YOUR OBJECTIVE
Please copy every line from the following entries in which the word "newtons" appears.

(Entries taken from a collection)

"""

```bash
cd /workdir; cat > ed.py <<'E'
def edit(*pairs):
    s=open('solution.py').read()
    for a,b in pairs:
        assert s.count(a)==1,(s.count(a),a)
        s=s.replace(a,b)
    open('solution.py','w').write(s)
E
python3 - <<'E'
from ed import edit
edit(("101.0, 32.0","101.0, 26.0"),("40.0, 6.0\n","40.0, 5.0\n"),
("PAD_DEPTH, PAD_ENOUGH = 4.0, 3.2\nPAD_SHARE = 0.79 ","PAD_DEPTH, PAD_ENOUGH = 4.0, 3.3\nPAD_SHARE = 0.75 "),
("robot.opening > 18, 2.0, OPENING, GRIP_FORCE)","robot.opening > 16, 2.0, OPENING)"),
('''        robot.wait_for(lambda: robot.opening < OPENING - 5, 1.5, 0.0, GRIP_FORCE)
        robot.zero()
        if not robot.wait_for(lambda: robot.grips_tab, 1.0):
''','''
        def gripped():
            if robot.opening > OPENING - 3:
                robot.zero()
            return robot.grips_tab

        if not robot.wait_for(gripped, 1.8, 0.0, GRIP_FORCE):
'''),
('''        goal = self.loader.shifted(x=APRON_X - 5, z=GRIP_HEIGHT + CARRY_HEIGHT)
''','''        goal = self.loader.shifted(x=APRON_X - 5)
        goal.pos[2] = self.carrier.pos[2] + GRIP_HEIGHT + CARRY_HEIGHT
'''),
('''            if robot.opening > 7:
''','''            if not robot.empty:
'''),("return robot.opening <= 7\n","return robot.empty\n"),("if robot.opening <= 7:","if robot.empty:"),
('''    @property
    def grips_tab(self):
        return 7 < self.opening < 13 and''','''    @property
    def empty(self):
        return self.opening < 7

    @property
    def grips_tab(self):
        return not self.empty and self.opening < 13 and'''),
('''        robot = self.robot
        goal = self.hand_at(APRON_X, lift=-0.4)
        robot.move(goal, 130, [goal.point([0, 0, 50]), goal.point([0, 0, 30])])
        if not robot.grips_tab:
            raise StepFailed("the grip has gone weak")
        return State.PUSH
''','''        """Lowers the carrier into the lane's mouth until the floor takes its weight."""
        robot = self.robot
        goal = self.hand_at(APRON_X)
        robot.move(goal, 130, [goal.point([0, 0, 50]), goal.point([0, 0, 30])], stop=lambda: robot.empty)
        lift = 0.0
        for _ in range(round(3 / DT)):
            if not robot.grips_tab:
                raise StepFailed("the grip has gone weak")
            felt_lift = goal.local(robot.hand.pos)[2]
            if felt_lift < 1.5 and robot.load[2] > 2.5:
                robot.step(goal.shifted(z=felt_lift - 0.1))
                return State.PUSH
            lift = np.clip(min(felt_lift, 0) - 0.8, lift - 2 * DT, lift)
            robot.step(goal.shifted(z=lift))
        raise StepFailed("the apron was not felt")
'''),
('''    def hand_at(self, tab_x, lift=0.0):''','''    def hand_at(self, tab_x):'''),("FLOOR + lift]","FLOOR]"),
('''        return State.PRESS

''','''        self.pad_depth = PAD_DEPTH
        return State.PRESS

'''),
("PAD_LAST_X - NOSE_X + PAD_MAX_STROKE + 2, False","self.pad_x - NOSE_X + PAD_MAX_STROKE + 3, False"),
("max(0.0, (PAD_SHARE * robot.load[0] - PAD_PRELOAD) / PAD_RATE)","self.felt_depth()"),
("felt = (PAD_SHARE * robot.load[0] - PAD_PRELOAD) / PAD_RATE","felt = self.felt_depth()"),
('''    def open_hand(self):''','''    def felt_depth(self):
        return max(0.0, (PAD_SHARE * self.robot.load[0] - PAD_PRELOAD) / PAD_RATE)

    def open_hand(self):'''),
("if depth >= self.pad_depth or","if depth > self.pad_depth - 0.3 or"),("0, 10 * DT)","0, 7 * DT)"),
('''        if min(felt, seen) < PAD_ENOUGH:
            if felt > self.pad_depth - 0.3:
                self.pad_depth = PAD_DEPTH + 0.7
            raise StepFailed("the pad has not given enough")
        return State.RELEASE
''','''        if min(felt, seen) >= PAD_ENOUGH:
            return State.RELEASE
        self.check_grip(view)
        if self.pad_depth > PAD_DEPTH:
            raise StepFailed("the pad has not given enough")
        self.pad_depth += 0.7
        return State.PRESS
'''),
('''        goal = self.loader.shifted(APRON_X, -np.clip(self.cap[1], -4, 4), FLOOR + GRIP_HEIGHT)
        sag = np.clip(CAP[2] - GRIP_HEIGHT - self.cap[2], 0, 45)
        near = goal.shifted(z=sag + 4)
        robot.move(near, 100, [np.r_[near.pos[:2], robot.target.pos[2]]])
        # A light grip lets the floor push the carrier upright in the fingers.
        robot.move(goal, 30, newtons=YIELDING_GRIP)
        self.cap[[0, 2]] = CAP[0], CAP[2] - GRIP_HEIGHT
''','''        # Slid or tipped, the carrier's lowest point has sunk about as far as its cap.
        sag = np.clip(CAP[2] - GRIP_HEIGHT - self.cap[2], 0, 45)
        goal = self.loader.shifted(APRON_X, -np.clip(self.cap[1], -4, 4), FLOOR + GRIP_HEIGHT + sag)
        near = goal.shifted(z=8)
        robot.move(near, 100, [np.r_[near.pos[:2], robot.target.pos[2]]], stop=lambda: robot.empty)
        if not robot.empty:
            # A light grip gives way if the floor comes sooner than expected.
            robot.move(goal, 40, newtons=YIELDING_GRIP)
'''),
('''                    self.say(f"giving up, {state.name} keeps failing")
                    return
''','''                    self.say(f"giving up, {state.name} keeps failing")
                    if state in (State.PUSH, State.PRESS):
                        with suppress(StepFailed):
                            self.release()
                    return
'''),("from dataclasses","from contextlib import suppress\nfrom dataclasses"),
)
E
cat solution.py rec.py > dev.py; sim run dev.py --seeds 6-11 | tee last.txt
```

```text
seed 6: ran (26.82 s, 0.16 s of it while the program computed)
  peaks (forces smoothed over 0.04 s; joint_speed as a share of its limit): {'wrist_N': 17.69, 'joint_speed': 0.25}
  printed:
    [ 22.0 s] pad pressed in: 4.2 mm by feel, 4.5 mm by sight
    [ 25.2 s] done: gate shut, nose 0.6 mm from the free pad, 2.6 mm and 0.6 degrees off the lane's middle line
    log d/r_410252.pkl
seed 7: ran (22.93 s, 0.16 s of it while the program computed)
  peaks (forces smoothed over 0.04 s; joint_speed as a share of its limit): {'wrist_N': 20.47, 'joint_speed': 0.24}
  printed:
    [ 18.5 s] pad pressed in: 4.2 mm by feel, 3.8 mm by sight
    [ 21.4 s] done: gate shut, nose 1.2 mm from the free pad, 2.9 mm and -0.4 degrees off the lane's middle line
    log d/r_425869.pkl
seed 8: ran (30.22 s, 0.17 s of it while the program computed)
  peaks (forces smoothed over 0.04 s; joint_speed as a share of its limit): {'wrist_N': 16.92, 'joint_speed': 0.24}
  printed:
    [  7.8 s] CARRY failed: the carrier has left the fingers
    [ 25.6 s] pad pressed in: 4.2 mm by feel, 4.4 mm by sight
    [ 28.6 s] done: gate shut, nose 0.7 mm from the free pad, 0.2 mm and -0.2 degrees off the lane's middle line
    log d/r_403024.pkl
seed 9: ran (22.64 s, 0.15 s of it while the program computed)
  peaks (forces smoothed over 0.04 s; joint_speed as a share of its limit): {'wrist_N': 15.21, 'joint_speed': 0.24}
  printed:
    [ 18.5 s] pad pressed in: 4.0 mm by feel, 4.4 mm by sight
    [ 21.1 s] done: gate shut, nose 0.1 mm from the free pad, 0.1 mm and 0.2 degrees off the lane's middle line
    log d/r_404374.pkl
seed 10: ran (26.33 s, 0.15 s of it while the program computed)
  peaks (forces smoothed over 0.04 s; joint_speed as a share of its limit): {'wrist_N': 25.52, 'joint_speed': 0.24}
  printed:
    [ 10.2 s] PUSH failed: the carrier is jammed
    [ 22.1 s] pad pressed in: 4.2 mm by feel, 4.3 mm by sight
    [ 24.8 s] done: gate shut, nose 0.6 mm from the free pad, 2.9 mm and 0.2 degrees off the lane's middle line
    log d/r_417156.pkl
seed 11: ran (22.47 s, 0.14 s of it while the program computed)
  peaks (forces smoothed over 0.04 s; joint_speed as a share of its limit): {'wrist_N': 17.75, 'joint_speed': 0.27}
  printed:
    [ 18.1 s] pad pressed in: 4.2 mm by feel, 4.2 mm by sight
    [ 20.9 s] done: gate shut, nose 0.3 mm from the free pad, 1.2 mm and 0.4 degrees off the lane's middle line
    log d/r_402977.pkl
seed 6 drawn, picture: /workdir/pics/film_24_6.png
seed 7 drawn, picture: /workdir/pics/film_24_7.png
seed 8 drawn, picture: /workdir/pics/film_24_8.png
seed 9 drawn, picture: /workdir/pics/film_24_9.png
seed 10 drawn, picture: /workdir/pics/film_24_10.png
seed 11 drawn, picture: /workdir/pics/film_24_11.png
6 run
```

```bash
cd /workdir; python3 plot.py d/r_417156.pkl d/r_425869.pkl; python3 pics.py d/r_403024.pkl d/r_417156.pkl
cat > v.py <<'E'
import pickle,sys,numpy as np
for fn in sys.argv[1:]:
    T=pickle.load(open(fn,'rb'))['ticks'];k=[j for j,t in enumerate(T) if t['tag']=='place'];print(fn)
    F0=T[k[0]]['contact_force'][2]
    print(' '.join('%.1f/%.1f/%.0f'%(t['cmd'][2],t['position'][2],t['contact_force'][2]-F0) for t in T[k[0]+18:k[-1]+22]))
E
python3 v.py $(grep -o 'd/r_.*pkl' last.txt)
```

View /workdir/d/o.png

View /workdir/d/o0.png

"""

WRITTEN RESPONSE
        robot.move(goal, 30, newtons=YIELDING_GRIP)
            robot.move(goal, 40, newtons=YIELDING_GRIP)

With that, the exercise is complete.